Sebagai respons terhadap kasus ini, Pertamina juga berencana untuk melakukan evaluasi terhadap seluruh proses pengadaan minyak dan bahan bakar, serta memperketat kontrol terhadap pihak-pihak yang terlibat dalam kegiatan impor dan distribusi. Hal ini bertujuan untuk memastikan bahwa tidak ada lagi penyimpangan dalam tata kelola energi yang dapat merugikan negara dan masyarakat.

Kasus korupsi tata kelola minyak yang melibatkan Pertamina telah menarik perhatian banyak pihak, terutama terkait dengan tuduhan adanya “Pertamax rasa Pertalite.” Namun, Pertamina menegaskan bahwa informasi yang beredar mengenai oplosan bahan bakar adalah tidak benar. Perusahaan memastikan bahwa produk BBM yang dipasarkan ke masyarakat sudah sesuai dengan standar yang ditetapkan oleh pemerintah.

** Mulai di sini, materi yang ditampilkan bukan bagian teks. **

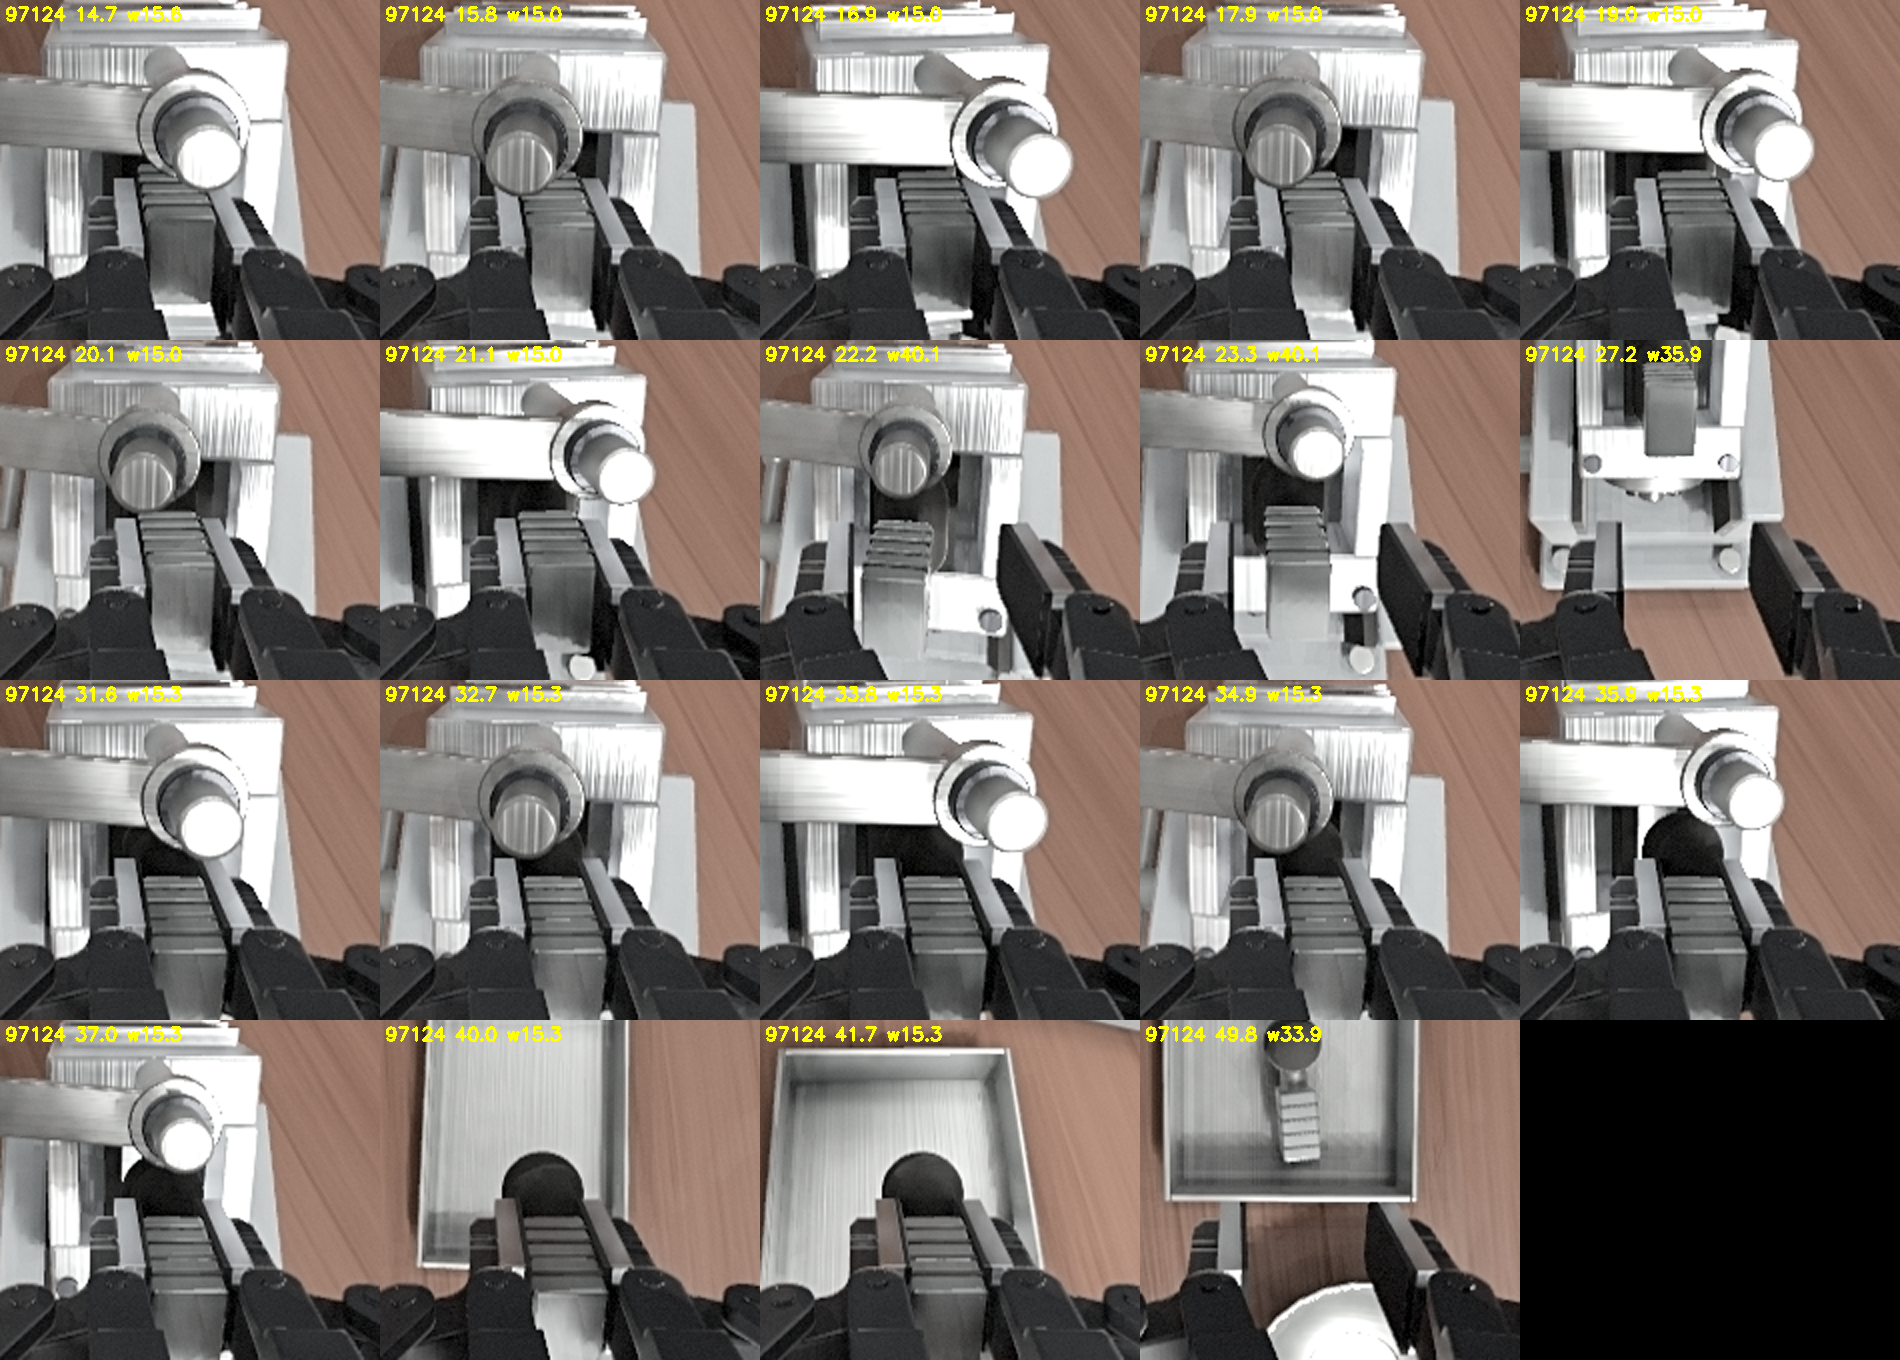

Sebagai perusahaan yang berperan besar dalam pengelolaan energi di Indonesia, Pertamina mengakui adanya kekurangan dalam tata kelola yang perlu diperbaiki. Oleh karena itu, perusahaan berkomitmen untuk terus meningkatkan transparansi dan akuntabilitas dalam pengelolaan sumber daya energi demi kepentingan rakyat dan negara. (WAN)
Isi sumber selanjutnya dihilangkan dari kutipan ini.